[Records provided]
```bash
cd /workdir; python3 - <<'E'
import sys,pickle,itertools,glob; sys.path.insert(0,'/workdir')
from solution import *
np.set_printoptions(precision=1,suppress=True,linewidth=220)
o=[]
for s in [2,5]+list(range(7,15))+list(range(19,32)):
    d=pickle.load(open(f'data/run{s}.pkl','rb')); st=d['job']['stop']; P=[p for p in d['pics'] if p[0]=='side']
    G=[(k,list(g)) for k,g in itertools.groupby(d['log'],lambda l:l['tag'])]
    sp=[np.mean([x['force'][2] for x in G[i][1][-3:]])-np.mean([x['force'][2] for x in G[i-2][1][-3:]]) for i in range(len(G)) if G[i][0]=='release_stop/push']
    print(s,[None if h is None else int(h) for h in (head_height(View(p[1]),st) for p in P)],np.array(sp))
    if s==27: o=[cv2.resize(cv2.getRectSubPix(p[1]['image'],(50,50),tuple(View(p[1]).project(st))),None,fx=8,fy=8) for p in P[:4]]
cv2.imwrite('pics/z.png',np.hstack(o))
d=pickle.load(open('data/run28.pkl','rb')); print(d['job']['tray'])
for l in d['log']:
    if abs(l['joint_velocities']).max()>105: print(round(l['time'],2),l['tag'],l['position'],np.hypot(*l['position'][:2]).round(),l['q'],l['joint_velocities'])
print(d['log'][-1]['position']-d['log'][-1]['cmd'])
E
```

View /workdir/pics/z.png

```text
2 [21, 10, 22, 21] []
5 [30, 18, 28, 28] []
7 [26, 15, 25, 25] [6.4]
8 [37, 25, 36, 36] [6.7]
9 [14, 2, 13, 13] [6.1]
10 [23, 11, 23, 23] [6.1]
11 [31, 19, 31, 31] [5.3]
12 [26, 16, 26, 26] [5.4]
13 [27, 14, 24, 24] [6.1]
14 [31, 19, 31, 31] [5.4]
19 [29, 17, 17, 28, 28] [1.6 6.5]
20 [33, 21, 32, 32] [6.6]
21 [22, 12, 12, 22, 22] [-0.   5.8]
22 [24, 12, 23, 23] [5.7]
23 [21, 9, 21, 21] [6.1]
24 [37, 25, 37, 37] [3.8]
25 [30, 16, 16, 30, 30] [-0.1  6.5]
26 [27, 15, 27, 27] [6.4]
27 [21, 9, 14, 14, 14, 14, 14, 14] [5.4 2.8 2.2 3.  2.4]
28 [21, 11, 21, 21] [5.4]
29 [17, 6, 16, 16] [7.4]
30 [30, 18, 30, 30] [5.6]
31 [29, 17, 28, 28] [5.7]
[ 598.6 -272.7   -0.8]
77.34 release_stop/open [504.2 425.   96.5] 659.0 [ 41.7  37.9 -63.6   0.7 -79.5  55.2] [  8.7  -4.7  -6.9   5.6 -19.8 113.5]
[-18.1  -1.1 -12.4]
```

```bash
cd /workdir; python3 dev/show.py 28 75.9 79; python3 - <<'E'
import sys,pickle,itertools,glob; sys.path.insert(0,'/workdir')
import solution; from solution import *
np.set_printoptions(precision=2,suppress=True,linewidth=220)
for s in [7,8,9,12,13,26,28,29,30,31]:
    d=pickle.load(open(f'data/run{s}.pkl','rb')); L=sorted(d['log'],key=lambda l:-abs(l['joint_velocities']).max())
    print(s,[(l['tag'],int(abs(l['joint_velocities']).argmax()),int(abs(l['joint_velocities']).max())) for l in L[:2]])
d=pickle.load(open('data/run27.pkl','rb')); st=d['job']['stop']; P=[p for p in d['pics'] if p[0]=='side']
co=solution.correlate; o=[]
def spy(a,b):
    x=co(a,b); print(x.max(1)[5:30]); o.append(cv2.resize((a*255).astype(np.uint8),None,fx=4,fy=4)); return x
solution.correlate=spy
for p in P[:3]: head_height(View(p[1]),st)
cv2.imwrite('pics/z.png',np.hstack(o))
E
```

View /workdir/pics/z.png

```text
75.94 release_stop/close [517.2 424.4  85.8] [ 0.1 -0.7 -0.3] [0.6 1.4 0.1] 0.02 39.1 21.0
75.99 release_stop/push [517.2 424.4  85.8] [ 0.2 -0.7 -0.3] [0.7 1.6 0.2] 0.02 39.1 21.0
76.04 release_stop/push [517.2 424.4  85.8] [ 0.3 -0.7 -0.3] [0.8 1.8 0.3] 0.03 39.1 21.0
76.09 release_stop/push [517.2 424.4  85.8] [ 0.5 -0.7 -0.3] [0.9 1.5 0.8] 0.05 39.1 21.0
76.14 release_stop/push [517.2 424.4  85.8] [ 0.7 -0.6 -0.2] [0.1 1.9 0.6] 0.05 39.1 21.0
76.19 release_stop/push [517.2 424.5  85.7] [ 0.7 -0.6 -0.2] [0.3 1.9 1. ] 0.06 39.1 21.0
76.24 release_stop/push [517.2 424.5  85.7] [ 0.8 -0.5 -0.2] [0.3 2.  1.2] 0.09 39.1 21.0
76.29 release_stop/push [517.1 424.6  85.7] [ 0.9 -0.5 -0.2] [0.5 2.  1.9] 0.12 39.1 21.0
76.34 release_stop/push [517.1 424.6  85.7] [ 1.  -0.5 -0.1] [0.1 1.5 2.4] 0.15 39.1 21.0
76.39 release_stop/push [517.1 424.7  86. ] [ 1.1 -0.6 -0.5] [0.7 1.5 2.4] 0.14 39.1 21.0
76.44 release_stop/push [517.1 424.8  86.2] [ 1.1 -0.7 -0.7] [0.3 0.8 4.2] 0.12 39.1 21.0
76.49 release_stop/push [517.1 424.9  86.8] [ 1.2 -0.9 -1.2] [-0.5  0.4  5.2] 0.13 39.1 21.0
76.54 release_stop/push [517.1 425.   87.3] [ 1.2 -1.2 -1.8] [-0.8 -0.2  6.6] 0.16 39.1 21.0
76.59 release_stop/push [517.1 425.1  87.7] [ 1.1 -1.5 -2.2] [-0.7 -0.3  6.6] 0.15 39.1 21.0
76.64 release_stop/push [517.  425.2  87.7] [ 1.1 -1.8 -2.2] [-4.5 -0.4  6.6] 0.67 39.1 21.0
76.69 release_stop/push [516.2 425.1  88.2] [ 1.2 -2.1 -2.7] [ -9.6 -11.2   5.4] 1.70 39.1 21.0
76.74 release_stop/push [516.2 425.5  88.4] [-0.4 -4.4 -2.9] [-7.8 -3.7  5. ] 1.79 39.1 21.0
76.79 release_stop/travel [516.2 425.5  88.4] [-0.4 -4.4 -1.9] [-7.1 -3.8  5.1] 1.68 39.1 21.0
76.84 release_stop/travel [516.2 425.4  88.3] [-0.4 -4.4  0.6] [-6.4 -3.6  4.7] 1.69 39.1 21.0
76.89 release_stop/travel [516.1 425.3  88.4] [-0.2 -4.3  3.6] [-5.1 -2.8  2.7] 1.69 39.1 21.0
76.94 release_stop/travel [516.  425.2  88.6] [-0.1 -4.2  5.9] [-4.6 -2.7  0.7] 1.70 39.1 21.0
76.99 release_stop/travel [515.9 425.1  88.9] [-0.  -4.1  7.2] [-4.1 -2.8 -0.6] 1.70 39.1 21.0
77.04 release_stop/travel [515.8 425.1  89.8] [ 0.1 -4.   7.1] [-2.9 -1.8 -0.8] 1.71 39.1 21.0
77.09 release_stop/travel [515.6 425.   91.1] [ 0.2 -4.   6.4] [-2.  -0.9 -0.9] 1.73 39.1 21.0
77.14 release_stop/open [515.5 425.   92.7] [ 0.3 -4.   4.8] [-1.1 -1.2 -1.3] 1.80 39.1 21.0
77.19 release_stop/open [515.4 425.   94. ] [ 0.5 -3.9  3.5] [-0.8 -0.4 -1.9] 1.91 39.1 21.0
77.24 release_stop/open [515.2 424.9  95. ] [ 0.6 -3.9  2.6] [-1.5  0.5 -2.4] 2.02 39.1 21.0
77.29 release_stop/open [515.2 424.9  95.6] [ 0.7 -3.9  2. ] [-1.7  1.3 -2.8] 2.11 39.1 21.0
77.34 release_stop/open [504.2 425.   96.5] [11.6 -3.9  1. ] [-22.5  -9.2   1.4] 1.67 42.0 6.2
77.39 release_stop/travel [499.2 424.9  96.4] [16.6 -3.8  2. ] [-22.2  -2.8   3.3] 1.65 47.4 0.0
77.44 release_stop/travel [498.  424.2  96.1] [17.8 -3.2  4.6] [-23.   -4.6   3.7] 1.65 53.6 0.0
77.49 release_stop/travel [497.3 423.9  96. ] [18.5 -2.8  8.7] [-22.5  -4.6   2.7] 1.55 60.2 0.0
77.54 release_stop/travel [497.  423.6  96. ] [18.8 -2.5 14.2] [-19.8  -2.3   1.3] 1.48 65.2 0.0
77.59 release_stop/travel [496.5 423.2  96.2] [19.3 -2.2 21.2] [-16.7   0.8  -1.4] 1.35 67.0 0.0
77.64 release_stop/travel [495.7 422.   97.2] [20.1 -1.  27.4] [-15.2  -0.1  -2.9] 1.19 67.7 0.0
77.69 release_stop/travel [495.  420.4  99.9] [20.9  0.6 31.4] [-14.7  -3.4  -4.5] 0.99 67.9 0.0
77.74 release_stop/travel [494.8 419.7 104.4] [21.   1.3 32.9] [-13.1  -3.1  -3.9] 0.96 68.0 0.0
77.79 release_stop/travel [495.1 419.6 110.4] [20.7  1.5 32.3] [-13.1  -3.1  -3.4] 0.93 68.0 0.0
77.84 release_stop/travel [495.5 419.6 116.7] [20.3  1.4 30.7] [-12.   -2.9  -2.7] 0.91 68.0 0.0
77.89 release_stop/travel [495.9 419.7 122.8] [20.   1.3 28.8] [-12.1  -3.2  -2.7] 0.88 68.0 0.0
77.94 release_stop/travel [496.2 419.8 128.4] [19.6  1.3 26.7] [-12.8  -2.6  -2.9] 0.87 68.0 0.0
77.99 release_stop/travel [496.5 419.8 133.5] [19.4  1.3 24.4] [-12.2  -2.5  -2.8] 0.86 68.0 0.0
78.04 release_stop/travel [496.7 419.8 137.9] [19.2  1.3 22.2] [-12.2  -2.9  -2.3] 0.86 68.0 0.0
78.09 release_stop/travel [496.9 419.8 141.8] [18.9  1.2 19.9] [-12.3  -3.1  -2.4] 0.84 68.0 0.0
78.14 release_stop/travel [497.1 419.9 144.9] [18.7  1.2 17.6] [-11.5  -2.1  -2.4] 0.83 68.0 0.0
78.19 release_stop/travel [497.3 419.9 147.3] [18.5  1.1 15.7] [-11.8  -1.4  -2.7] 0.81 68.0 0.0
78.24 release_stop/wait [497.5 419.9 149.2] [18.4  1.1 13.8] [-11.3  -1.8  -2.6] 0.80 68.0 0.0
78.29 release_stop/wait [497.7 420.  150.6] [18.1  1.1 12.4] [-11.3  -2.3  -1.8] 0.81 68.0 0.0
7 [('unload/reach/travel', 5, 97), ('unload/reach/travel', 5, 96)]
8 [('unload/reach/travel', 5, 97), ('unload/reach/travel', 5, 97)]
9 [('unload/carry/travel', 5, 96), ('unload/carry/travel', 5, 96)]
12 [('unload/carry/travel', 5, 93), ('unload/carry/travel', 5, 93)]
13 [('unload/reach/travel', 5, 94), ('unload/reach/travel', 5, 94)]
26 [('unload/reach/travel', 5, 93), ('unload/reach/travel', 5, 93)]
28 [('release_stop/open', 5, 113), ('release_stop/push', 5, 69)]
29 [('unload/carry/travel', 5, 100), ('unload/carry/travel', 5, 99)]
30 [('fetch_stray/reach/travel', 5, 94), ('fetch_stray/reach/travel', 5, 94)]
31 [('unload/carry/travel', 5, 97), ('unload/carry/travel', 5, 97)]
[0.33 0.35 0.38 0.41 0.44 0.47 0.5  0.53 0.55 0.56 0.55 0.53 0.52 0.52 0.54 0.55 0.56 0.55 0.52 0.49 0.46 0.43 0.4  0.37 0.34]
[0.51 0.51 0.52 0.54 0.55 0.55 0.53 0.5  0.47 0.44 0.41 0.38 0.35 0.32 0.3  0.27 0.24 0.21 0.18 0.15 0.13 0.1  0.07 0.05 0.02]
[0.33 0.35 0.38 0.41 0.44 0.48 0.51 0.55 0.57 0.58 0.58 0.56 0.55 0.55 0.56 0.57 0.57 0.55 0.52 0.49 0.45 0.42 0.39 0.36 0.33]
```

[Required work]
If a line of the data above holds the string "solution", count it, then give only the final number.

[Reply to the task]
4